Solitaire. Fabien Delahaye  » On remet les compteurs à zéro »

Photo Vincent Olivaud

Le skipper du Figaro Groupe Gilbert accuse un retard de 2 heures et 23 minutes sur le leader au classement général provisoire mais il sait que tout peut encore arriver dans cette Solitaire qui ne fait que commencer. Prochain gros morceau, une deuxième manche longue de 490 milles et principalement côtière avec la pointe Bretagne et le Cotentin à négocier en restant en veille permanente pour surveiller cailloux, trafic maritime et autres pièges.

Fabien, comment appréhendes-tu cette deuxième étape ? Est-ce que tu as regardé le classement général provisoire ?
« Honnêtement quand on voit la difficulté de l’étape, le classement ne veut rien dire pour l’instant. Chaque étape est une course, on remet les compteurs à zéro à chaque fois. On n’en est qu’au début, les écarts sont faciles à faire et à défaire, on verra à la fin. Ma première étape est décevante en termes d’écart au premier mais il va encore se passer plein de choses. L’objectif est de la prendre comme une course à part entière. »

Que vous réserve cette manche entre Lorient et Fécamp ?
« C’est l’étape la plus courte de cette édition 2021. Au vu des conditions météo, elle risque également d’être la plus rapide, on devrait en effet arriver mercredi après trois jours de mer. Enfin sur le papier c’est presque la plus difficile aussi parce que le parcours est très côtier. On aura donc de grosses difficultés à passer : les algues qui peuvent distribuer beaucoup et qui plus est de manière aléatoire, des passages à fort courant comme la pointe Bretagne et le raz de Sein et le Four ou la pointe Cotentin avec le raz Blanchard et Barfleur. Le tout avec un vent de Nord-Est, au près, face à la mer.
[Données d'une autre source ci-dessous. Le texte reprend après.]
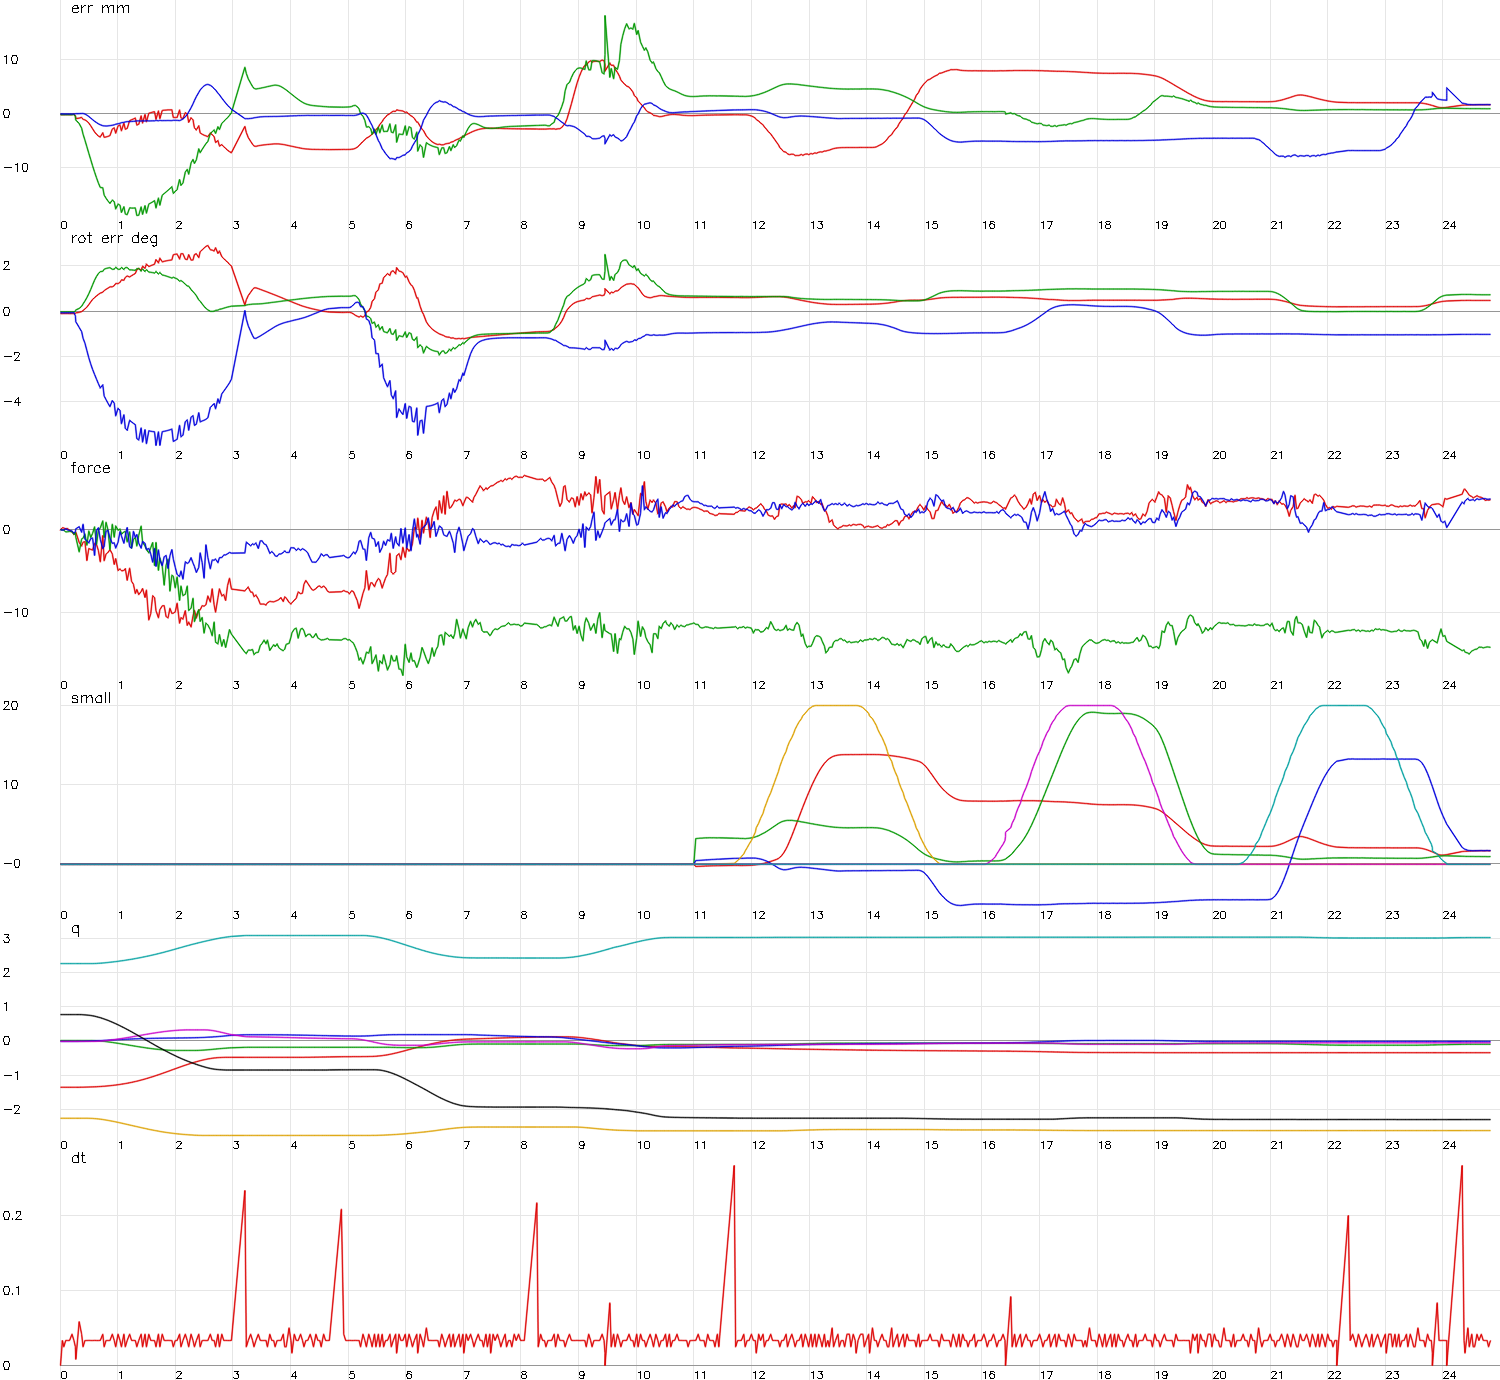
En gros, ça ne va pas être une partie de plaisir ! On risque d’arriver cassé à Fécamp, ça va être un sprint intense. »

Comment te sens-tu après cette escale à la maison ?
« En effet j’étais chez moi donc ce n’était pas une escale de Solitaire normale. D’habitude on part un mois sans revenir, là c’est la cerise sur le gâteau car on est dans la course mais avec nos repères habituels. J’ai pu passer à la maison, j’ai eu plus de temps pour préparer les manches suivantes. Je suis reposé, prêt à partir. »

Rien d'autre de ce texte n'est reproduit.